Day 079 - 27 Jan 95 - Page 04
1 MR. JUSTICE BELL: No, you have to have some specific reason.
2 I cannot control what a witness may happen to volunteer in
3 evidence, but if you are to ask questions it must bear some
4 relevance to an issue in the case.
5
6 MS. STEEL: It does.
7
8 MR. MORRIS: It is relevant to the issue in the case which is
9 hamburger production and E.coli. Jeff Banks was involved
10 in this in there; he may have seen new procedures which he
11 felt should be used here and it is highly relevant.
12
13 MR. JUSTICE BELL: No, I rule against you on that.
14
15 MR. MORRIS: I think the natural flow of the questioning is
16 being undermined by the Plaintiffs. It is different if we
17 are going off at a tangent for an hour and a half about
18 something, but if we are asking three questions about a
19 related incident or something, then it is not fair.
20
21 MR. JUSTICE BELL: You must respect my ruling.
22
23 MS. STEEL (To the witness): So we do not know why Mr. Banks was
24 telling you what he wanted to tell you. What did he
25 actually tell you about E.coli?
26 A. We had Dr. Banks in to a meeting in which we called all
27 of our meat suppliers to that meeting, and he advised us on
28 tests which we set up in our laboratory. He also advised
29 the meat suppliers on what they should do on the abattoir
30 sites.
31
32 Q. Which was what?
33 A. The bacteriological procedure in the laboratories, the
34 type of agar used, and it was his recommendation that we
35 should tie off the bung and the oesophagus.
36
37 Q. How did he say that would help?
38 A. I cannot remember now the detail. I mean, it was just
39 his general advice. I mean, there was a full presentation,
40 slides, documents.
41
42 Q. About what?
43 A. About E.coli.
44
45 Q. What did he say the problem was with E.coli?
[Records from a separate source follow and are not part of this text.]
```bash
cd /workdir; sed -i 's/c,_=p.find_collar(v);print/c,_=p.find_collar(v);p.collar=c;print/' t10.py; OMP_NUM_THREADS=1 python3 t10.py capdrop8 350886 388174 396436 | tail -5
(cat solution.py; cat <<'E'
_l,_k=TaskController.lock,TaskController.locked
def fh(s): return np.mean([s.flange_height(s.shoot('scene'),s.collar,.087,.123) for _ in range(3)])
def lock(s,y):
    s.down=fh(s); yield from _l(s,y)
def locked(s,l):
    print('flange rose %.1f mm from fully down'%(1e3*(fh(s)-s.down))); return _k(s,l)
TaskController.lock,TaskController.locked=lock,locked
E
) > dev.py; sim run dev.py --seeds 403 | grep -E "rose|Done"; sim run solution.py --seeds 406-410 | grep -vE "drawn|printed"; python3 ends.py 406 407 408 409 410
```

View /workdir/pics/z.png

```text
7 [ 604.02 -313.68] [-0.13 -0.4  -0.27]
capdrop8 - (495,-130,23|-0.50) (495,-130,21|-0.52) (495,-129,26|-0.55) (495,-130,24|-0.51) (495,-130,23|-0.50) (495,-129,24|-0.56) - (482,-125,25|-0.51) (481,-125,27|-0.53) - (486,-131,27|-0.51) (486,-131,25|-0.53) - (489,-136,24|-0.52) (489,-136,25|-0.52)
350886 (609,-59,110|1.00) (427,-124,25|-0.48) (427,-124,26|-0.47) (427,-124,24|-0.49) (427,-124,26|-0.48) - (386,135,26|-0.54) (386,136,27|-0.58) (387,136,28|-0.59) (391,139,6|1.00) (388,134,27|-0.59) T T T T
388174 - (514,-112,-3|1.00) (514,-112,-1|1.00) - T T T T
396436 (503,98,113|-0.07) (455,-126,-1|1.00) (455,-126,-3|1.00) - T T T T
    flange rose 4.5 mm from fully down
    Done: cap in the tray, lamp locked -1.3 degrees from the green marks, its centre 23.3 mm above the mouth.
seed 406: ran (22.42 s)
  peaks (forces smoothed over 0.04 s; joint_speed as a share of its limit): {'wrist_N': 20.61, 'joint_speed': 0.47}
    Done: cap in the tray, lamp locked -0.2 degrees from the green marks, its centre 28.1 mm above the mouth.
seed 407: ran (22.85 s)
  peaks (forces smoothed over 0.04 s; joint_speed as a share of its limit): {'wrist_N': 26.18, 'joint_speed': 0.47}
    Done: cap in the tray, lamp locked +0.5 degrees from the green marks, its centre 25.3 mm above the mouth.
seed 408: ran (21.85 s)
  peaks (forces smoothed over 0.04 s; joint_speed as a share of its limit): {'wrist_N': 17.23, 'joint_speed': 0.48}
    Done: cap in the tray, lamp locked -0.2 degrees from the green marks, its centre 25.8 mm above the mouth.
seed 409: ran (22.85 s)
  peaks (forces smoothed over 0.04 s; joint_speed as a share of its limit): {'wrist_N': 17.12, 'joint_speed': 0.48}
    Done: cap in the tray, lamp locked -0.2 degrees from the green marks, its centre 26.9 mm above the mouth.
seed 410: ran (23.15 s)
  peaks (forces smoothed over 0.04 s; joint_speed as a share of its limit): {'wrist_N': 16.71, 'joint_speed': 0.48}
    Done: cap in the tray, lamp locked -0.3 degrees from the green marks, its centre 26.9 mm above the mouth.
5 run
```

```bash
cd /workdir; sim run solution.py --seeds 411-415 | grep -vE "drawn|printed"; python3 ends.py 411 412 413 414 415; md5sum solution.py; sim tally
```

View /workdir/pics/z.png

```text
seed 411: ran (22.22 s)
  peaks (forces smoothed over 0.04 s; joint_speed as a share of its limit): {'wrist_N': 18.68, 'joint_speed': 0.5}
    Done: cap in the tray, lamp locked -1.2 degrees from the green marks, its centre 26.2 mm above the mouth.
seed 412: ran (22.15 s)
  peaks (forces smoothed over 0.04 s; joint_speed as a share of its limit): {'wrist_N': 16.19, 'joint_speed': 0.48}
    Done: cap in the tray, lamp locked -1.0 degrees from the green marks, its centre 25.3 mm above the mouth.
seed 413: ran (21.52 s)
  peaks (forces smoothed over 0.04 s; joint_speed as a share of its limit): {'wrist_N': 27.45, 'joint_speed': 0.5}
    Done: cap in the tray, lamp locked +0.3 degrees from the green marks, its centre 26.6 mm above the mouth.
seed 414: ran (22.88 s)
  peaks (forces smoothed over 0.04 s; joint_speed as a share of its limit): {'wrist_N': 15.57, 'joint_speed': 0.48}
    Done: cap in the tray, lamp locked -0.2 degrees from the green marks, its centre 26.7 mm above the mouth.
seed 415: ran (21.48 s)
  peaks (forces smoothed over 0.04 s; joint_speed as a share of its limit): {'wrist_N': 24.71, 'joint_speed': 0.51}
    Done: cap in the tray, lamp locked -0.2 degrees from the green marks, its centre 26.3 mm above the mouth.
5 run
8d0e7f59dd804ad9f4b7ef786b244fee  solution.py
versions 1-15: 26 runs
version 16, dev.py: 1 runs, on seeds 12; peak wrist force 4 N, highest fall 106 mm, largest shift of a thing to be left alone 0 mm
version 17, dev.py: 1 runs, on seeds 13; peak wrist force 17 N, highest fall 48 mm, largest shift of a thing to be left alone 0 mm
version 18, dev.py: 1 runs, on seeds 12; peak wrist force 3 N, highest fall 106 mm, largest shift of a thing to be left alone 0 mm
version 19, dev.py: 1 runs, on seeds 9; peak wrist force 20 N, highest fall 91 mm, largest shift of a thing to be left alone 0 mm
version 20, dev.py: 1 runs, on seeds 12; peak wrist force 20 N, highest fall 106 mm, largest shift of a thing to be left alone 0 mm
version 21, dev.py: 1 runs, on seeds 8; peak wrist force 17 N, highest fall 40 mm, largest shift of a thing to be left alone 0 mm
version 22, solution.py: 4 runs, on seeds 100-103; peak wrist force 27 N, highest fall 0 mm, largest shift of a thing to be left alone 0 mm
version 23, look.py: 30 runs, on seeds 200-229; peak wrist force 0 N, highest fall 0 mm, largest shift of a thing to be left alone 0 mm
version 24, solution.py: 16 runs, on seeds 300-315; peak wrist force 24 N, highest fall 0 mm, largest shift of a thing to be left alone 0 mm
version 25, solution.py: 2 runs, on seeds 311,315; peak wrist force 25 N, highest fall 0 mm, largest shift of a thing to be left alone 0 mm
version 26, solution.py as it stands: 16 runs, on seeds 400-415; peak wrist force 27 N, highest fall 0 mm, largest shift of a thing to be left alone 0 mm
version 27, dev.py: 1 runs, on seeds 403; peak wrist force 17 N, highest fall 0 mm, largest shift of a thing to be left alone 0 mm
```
46 A. Essentially, he gave the background to E.coli; the fact
47 that E.coli is a bacterium which is very prevalent in
48 animals and humans.
49
50 Q. We are talking about E.coli 0157: H?
51 A. 0157: H, yes.
52
53 Q. He said it was very prevalent in animals and humans?
54 A. Yes.
55
56 Q. Presumably, not in very large quantities otherwise it would
57 be impossible to avoid it at all, getting food poisoning,
58 that is?
59
60 MR. JUSTICE BELL: Do you know about that or not?